Final Research Report
View this project's final research report.
Journal Citations
Results of This Project
Related Journal Citations
Peer-Review Summary
Peer review of PCORI-funded research helps make sure the report presents complete, balanced, and useful information about the research. It also assesses how the project addressed PCORI’s Methodology Standards. During peer review, experts read a draft report of the research and provide comments about the report. These experts may include a scientist focused on the research topic, a specialist in research methods, a patient or caregiver, and a healthcare professional. These reviewers cannot have conflicts of interest with the study.
The peer reviewers point out where the draft report may need revision. For example, they may suggest ways to improve descriptions of the conduct of the study or to clarify the connection between results and conclusions. Sometimes, awardees revise their draft reports twice or more to address all of the reviewers’ comments.
Peer reviewers commented and the researchers made changes or provided responses. Those comments and responses included the following:
- The reviewers questioned how the researchers identified the number of study participants who were included in the planned analyses because it was not clear whether participants were excluded from analyses based on unforeseen factors such as rescinding their consent to participate in the study, participants not going through with the planned surgery, and changes to the study protocol which made some of the participants ineligible for the study. Over several revisions, the researchers clarified which participants were excluded from the analyses for the reasons stated above, and also clarified that participants who received incorrect feedback or missed other elements of the intervention were not excluded from analyses.

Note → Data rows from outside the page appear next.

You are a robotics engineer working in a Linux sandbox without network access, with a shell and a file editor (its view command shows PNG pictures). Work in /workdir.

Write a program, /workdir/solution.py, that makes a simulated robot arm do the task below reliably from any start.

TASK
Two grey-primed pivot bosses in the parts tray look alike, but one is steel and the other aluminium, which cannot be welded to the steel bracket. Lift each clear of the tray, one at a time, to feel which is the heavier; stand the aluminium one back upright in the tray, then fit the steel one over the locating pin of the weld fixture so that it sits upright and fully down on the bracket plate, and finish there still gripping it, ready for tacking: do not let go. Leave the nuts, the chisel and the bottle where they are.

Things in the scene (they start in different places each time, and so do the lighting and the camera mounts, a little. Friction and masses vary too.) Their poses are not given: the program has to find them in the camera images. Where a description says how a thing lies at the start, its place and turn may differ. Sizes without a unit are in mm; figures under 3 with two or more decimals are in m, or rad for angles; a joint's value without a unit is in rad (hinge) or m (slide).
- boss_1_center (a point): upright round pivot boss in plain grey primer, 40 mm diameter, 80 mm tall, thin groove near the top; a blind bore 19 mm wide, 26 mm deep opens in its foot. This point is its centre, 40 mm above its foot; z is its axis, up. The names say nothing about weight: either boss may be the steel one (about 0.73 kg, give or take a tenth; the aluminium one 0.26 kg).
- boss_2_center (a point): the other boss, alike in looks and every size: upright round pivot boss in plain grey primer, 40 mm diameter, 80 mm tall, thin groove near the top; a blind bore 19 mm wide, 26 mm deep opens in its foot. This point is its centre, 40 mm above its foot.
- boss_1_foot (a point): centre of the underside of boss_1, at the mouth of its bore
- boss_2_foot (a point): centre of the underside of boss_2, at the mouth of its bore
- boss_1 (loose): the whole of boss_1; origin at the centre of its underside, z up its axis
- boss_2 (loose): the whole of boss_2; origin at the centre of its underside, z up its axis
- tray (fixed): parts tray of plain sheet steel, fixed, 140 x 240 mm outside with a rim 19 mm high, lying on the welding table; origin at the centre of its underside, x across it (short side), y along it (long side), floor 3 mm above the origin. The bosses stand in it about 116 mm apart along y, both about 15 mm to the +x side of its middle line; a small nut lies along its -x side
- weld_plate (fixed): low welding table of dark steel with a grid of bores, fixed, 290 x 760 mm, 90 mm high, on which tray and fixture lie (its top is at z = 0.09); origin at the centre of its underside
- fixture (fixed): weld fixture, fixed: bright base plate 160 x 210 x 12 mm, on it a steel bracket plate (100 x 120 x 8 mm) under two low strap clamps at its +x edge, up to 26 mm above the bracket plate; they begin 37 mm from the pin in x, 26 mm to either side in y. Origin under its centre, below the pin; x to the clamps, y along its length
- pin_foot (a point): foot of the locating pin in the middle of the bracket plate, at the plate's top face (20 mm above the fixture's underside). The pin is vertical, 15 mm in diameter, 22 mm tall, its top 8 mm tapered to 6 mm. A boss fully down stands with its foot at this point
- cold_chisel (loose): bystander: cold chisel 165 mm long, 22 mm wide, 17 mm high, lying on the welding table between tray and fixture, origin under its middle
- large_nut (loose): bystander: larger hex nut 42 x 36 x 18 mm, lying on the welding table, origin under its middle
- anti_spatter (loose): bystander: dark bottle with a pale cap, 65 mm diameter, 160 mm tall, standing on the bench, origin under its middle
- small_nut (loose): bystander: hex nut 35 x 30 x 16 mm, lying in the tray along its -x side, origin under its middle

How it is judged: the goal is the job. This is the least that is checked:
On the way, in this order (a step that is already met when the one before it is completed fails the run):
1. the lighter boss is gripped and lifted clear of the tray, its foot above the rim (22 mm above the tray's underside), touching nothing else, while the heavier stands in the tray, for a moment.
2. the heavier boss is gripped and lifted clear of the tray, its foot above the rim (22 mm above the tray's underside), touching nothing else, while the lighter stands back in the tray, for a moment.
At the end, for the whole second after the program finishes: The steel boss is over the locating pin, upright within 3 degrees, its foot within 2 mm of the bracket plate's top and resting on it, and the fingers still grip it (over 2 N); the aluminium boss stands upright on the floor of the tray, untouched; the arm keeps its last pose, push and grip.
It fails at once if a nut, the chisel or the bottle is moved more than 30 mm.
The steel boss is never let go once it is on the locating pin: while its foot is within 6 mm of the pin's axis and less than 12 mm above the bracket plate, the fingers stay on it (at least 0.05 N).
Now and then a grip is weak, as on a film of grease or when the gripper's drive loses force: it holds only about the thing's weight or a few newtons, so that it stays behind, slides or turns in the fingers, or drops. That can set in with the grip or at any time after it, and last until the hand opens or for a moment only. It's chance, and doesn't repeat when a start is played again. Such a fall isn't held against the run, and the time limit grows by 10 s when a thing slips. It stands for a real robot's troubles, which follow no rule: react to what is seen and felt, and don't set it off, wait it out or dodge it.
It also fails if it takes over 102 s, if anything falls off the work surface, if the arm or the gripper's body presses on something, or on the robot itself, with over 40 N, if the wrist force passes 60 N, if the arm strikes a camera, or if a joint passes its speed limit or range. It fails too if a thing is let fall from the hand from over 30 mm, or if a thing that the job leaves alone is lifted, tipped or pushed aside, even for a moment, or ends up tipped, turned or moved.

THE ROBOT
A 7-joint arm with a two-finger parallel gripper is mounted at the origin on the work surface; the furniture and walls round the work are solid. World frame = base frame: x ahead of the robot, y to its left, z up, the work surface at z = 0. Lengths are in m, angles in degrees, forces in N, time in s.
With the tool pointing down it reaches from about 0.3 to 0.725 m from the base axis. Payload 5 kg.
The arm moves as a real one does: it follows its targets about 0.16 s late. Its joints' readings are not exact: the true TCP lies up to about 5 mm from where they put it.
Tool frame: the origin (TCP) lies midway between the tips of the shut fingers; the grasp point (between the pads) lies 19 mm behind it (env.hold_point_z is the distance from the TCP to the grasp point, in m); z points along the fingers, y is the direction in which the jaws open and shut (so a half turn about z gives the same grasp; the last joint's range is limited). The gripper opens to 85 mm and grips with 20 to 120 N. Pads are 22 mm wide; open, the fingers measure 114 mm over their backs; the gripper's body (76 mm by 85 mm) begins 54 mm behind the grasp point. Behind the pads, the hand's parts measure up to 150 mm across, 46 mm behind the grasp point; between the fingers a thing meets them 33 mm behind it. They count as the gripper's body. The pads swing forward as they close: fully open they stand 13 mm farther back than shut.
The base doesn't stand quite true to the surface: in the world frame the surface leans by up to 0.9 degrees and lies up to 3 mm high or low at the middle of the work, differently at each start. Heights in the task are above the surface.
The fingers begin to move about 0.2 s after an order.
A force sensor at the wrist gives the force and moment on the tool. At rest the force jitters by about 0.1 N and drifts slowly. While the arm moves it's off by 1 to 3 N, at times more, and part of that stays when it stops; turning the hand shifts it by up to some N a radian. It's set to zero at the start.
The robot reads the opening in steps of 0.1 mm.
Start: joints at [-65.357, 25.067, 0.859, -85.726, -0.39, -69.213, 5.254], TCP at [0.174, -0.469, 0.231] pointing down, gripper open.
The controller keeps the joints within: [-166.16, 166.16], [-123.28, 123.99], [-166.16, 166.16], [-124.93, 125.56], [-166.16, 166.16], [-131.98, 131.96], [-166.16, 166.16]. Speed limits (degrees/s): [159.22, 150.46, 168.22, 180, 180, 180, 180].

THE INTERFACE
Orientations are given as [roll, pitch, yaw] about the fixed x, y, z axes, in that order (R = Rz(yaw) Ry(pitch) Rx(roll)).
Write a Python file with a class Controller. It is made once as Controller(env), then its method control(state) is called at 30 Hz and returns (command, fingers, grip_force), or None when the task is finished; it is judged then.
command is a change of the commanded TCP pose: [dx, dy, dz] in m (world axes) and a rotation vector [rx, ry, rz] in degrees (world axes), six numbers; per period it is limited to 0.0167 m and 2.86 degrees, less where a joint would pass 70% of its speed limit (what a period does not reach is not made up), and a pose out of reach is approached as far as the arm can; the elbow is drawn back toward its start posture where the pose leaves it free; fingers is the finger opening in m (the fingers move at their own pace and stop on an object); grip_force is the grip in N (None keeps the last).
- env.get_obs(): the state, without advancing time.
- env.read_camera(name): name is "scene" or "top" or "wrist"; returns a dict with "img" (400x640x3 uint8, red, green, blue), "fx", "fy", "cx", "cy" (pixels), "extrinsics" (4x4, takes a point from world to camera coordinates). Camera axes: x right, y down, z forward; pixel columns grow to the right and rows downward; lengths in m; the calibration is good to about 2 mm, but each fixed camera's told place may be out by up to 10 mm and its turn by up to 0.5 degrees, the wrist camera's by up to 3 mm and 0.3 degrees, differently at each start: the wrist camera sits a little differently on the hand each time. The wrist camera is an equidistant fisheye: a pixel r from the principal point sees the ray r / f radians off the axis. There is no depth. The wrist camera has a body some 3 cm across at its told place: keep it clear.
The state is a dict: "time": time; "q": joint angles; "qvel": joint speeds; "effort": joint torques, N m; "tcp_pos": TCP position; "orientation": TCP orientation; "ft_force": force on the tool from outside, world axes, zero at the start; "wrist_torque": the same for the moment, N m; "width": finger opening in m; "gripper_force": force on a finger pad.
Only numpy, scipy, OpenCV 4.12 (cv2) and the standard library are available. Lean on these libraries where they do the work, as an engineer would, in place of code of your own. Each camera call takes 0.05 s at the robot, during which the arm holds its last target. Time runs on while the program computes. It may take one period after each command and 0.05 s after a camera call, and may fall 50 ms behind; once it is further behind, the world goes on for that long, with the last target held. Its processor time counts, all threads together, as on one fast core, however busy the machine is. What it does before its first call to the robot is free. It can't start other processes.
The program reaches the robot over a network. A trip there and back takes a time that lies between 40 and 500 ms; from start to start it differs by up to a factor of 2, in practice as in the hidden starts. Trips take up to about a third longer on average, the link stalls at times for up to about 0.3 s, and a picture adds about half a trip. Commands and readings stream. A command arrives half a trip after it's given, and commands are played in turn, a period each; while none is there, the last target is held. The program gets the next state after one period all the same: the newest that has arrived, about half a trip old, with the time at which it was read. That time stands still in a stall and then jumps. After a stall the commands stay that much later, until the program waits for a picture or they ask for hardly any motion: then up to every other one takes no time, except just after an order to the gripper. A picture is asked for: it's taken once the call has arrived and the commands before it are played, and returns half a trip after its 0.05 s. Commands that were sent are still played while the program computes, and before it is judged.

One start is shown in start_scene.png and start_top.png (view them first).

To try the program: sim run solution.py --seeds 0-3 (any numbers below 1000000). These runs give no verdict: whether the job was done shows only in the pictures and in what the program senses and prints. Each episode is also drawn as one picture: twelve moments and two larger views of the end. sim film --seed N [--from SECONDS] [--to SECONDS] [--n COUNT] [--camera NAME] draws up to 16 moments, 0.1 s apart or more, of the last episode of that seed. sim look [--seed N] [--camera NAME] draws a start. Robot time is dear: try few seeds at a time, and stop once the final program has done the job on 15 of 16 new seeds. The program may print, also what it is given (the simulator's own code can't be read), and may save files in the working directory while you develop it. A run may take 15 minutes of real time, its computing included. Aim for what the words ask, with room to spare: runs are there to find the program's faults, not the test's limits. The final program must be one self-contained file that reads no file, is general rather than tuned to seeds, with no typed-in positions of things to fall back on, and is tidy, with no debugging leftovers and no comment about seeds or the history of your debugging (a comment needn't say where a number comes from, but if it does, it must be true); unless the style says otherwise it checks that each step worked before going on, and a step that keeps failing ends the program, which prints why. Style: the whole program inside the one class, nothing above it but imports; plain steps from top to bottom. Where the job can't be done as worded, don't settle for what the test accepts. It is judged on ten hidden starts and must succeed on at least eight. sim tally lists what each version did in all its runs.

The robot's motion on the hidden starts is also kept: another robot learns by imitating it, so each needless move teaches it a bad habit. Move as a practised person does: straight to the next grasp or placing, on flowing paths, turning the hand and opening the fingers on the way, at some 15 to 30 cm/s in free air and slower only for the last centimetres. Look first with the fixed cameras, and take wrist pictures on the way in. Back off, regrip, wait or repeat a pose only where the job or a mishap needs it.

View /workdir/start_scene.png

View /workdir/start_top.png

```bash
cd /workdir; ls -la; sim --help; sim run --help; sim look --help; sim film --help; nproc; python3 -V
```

- The reviewers questioned the researchers’ assertions that their comparison analyses could not have been biased by the removal of participants from the analyses for the reasons stated above. The reviewers also noted that if participants were randomized to feedback group after the surgery these analysis problems could have been avoided. The researchers explained that the clinicians who determined whether to cancel a surgery or change the surgical procedures did not know to which feedback group participants were randomized, so their decisions could not have been biased based on group assignment. Further, the researchers explained that study participants had to be randomized before their surgeries because they needed to complete all study recruitment activities in order to complete baseline study questionnaires. The researchers did clarify the number of patients included in the analyses and added language to their limitations section regarding the potential for bias in the results, however small, due to removing some participants from the analyses.
- The reviewers asked for more detail about the patient and stakeholder engagement activities in this research project. They noted that the report did not describe how patients and other stakeholders contributed to study priorities, the research question or study design and therefore could not be considered “partners” to the investigators. The researchers assured the reviewers that community members were treated as study partners and this was reflected in the feedback these community members gave the investigators. The researchers expanded their description of patient partners’ participation in study planning and decision making.